Like taxes, regulations impose enormous costs on consumers, families, and businesses. Unlike tax policy, elected officials — therefore, voters — have little input into how these rules are shaped. And, for the last 40 years, Americans had limited ability to challenge federal regulations in court.
Until now. As IHS alum and New Civil Liberties Alliance President and Chief Legal Officer remarked, “The dismantling of the unlawful administrative state has begun.” That is because, on July 9, 2024, the U.S. Supreme Court issued a landmark decision in Loper Bright Enterprises v. Raimondo.
Loper Bright overturned Chevron deference, a doctrine put into place by the Supreme Court in the mid-1980s that made it more difficult to challenge agencies when they imposed costly regulations on consumers, families, and businesses. As one might expect, as the years wore on, agencies became more and more active. Even though the U.S. Constitution only allows Congress to make laws, unelected bureaucrats were allowed to interpret statutes in ways that allowed them to pile on administrative rules.

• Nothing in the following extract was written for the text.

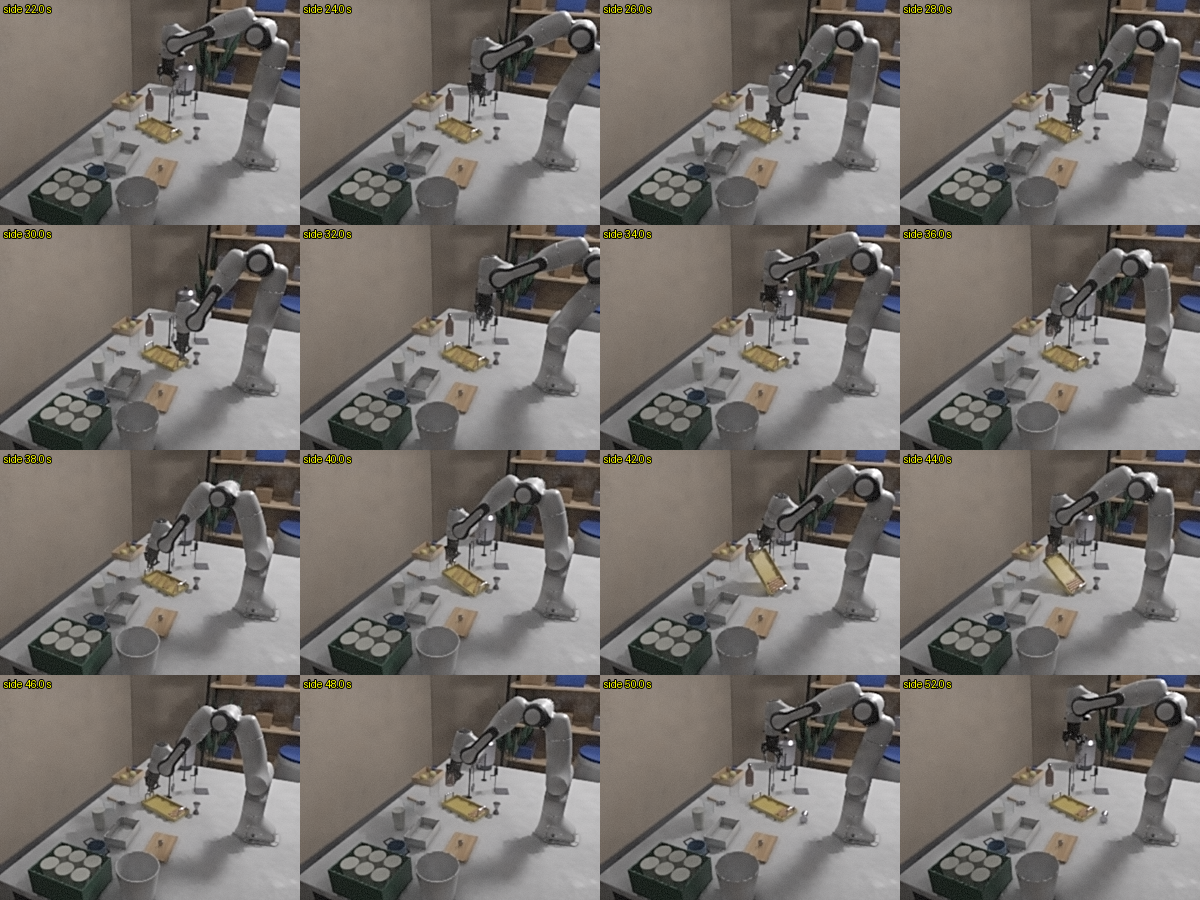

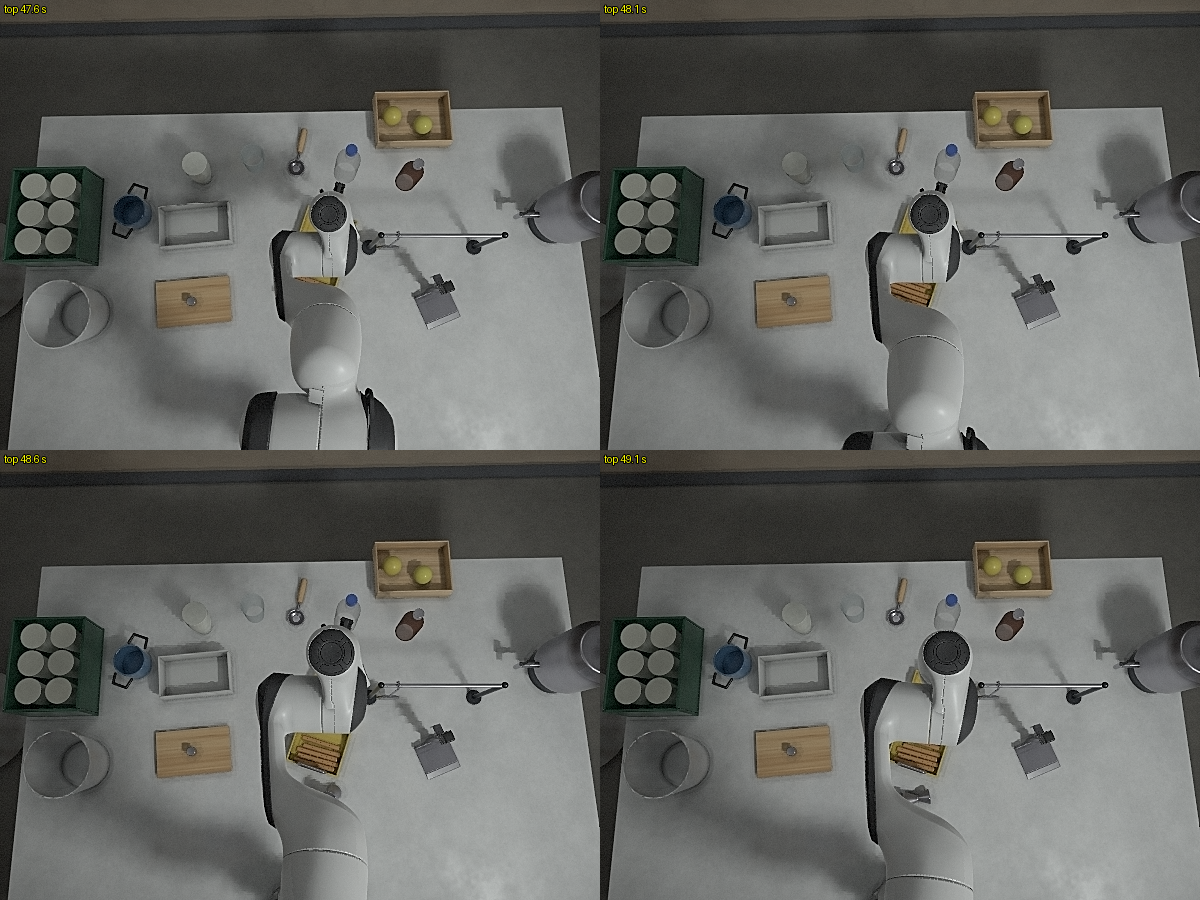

As the erosion of economic liberalism became apparent, IHS scholars stepped in, providing the research and legal arguments needed to overturn Chevron.
IHS alum piloted legal case against Chevron deference
Chenoweth and NCLA led one of the lawsuits that resulted in the Supreme Court’s July 9 decision. NCLA became involved in the case while working with fishermen from Point Judith, R.I. who were challenging a federal rule that required them to essentially pay the salaries of federal agents who monitored their at-sea operations. These monitors had been riding with the fishermen for more than a generation. The fishermen paid for the monitors’ meals, but, until this new rule, the federal government had never assessed other fees.
The regulation would have cost the fishermen $700 a day, drowning their small businesses.
The NCLA argued Congress never gave the executive branch the right to impose such a fee.
Citing Chevron deference, the U.S. First Circuit Court of Appeals ruled against the fishermen. It determined the broad “necessary and appropriate” language in the Magnuson-Stevens Act, which governs U.S. fisheries, augmented the executive branch’s regulatory power. The fishermen, Chenoweth, and NCLA appealed, and that case became part of Loper Bright.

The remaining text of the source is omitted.